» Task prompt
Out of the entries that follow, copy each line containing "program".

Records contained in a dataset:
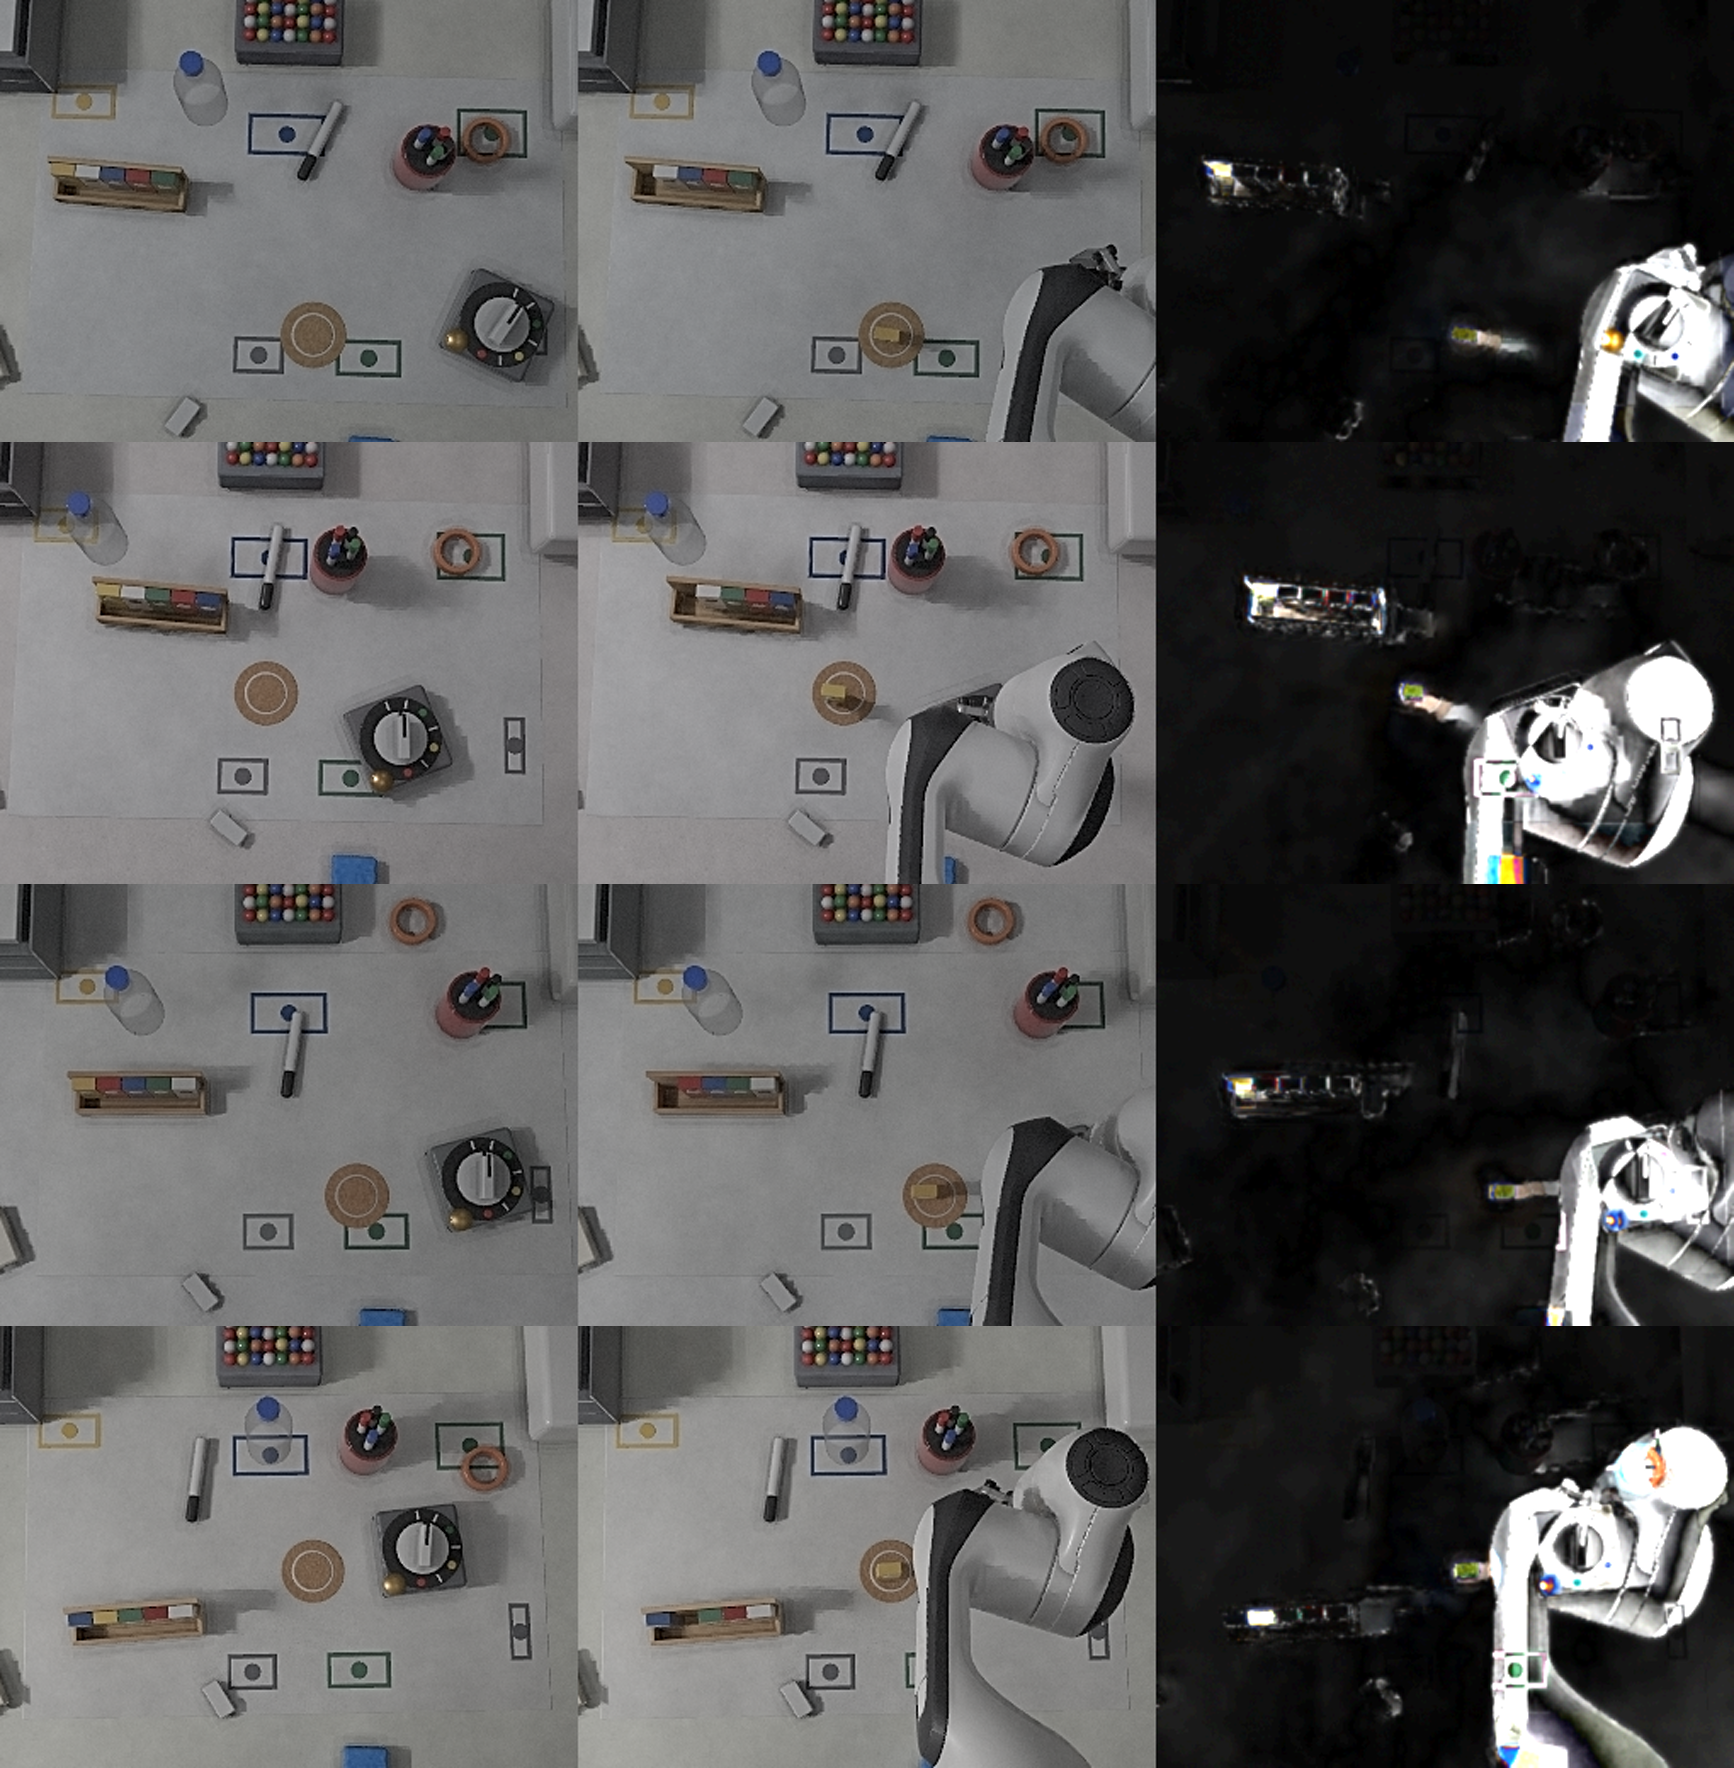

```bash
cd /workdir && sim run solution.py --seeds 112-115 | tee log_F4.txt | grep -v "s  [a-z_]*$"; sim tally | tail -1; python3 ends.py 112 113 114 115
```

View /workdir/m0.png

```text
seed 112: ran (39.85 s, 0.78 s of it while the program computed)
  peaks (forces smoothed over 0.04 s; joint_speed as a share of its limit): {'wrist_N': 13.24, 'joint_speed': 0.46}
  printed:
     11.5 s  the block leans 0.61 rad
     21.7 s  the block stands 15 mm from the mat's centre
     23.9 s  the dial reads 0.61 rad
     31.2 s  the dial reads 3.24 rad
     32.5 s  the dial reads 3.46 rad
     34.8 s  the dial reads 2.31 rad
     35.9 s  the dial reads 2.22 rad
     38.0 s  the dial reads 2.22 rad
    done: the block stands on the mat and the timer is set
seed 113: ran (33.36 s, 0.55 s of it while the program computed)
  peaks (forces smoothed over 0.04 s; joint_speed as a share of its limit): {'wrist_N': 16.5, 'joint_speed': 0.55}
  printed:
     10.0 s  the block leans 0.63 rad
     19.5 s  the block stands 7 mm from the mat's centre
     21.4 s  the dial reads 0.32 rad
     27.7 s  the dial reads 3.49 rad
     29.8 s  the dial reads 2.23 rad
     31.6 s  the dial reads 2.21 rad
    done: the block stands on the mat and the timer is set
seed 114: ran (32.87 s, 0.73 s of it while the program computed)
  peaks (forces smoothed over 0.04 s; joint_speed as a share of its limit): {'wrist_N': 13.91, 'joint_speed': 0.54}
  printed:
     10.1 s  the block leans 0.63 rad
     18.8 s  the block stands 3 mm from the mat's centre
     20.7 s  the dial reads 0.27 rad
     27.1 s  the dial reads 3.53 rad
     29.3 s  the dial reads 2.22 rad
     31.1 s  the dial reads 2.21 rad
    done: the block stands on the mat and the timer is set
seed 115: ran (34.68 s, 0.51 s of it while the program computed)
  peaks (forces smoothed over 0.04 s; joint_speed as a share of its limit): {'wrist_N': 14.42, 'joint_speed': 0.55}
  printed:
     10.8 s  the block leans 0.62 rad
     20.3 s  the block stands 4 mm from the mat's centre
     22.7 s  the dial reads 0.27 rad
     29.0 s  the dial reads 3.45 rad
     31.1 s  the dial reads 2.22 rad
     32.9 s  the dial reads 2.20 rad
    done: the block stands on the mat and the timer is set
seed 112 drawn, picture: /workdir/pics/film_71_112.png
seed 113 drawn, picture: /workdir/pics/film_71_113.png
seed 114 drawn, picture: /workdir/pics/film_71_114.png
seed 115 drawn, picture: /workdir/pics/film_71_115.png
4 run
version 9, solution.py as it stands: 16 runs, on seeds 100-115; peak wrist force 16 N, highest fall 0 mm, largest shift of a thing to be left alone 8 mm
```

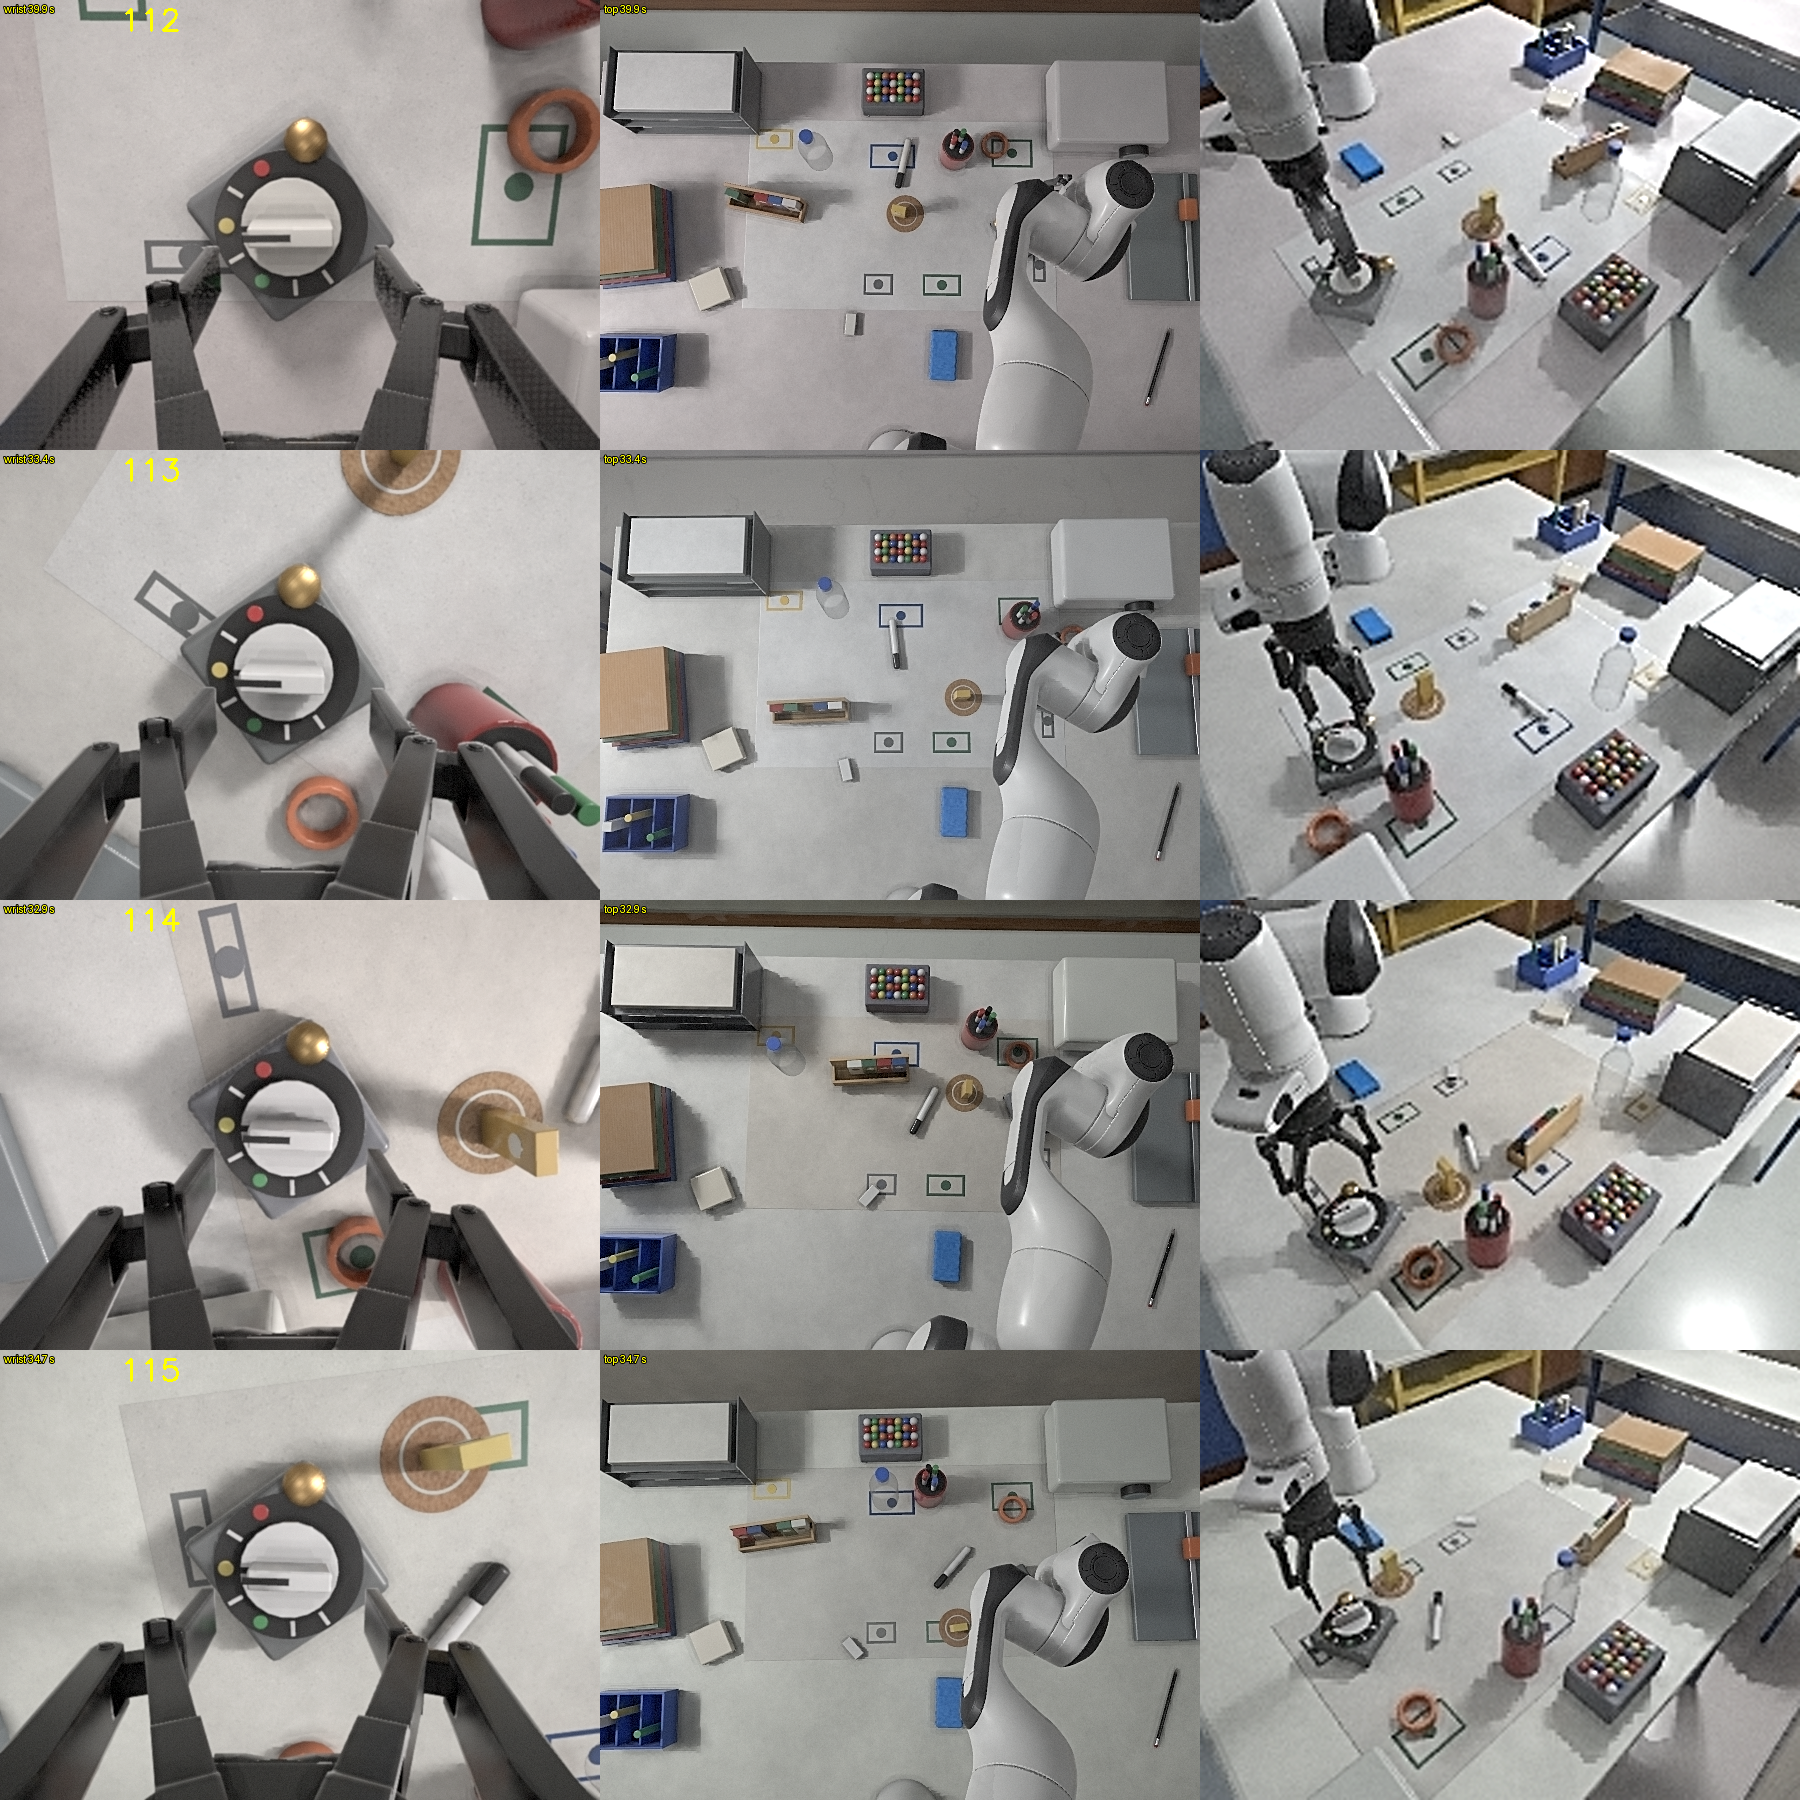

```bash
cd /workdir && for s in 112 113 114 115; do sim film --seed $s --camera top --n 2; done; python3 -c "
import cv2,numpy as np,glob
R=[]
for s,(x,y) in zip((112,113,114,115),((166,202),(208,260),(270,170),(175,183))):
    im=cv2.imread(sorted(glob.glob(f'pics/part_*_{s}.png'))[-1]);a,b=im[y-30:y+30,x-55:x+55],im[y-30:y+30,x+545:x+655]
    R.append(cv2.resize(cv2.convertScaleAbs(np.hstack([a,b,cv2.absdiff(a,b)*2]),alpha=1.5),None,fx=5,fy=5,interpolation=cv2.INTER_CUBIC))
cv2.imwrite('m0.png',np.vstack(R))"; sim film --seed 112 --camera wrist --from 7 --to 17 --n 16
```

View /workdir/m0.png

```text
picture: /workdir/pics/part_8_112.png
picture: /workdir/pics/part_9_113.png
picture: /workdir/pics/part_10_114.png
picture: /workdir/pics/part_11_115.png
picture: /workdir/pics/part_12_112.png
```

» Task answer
seed 112: ran (39.85 s, 0.78 s of it while the program computed)
seed 113: ran (33.36 s, 0.55 s of it while the program computed)
seed 114: ran (32.87 s, 0.73 s of it while the program computed)
seed 115: ran (34.68 s, 0.51 s of it while the program computed)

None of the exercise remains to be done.